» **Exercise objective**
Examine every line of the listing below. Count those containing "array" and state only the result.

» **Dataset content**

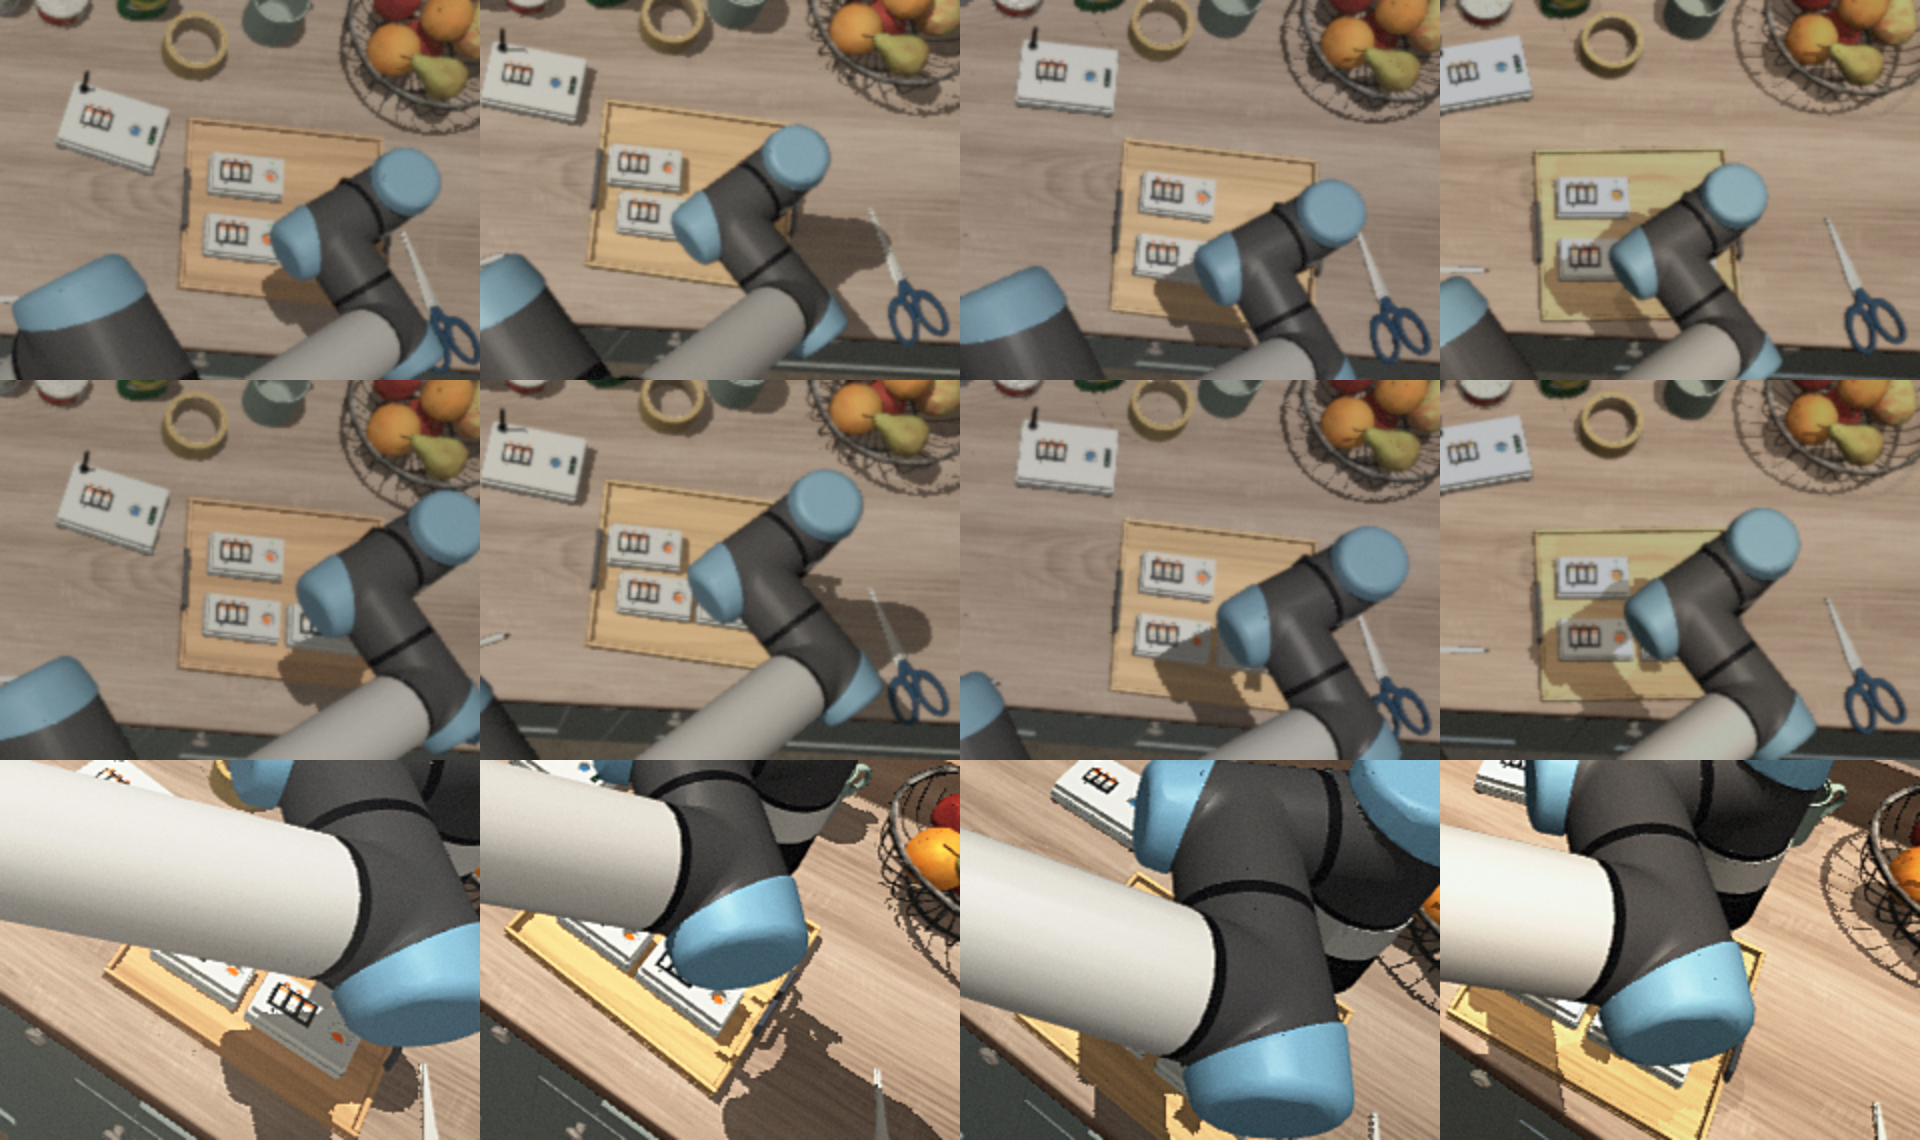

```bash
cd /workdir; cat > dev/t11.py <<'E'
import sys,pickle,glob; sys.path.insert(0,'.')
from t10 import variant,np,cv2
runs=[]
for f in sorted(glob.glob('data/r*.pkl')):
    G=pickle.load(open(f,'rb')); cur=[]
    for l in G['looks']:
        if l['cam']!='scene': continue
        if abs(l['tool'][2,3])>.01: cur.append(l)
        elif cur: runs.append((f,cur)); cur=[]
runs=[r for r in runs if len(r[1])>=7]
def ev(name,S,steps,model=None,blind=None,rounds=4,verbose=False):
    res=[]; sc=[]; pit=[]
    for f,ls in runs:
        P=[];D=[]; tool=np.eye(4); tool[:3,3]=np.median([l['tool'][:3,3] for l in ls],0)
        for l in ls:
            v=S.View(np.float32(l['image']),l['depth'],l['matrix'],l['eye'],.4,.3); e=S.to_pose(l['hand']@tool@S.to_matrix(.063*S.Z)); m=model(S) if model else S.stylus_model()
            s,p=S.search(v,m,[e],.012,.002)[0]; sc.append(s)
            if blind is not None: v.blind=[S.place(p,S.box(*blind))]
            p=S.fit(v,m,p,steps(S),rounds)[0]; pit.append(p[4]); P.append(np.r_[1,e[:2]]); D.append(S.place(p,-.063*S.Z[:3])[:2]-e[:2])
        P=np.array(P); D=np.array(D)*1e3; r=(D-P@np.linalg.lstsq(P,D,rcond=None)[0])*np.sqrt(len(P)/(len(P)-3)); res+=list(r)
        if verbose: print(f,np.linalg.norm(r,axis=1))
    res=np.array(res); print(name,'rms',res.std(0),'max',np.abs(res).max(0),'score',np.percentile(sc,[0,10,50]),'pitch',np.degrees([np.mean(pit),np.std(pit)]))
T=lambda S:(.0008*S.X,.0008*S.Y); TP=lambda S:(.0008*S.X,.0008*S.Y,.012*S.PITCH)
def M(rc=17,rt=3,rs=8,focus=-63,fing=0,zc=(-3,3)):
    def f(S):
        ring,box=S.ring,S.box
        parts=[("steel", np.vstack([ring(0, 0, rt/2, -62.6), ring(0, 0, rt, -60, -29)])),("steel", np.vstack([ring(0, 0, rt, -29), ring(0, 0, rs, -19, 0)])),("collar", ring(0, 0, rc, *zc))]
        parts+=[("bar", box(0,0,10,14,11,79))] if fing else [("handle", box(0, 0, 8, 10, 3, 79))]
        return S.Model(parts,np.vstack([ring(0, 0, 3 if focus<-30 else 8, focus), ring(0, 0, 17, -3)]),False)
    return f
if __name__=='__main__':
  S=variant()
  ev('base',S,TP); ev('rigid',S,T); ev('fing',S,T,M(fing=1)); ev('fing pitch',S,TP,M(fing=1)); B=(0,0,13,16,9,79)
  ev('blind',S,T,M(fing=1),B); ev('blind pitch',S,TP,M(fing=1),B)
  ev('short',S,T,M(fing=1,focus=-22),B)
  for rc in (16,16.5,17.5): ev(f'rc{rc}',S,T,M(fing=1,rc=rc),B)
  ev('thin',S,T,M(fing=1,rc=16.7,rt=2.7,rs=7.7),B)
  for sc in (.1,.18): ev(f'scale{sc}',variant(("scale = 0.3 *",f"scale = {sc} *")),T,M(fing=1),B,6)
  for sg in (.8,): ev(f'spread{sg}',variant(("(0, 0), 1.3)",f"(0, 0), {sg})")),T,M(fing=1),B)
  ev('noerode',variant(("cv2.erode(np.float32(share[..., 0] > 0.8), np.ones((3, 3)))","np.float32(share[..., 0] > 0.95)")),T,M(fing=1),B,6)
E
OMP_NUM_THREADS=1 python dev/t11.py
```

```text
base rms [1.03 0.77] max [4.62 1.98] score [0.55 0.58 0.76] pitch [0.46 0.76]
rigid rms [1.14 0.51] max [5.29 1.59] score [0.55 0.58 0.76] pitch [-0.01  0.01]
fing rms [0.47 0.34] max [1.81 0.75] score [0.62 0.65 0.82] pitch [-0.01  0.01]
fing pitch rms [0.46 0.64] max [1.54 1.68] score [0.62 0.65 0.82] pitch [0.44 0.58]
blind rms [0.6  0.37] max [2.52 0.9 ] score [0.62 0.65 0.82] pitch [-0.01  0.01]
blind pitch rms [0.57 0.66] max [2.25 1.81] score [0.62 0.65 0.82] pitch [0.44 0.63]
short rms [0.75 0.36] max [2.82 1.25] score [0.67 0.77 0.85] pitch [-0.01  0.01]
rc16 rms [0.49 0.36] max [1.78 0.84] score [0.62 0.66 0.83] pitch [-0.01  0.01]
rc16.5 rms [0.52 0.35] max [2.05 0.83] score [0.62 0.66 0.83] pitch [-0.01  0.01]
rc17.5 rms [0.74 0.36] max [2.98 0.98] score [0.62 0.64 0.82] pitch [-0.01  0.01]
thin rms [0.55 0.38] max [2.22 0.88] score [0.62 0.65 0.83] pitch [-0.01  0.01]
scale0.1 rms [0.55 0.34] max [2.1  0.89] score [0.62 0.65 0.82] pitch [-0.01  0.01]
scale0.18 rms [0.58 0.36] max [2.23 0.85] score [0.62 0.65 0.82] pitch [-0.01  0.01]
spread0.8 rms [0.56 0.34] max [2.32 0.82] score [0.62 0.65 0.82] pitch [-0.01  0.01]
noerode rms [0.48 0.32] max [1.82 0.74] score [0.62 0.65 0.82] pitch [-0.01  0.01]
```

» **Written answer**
2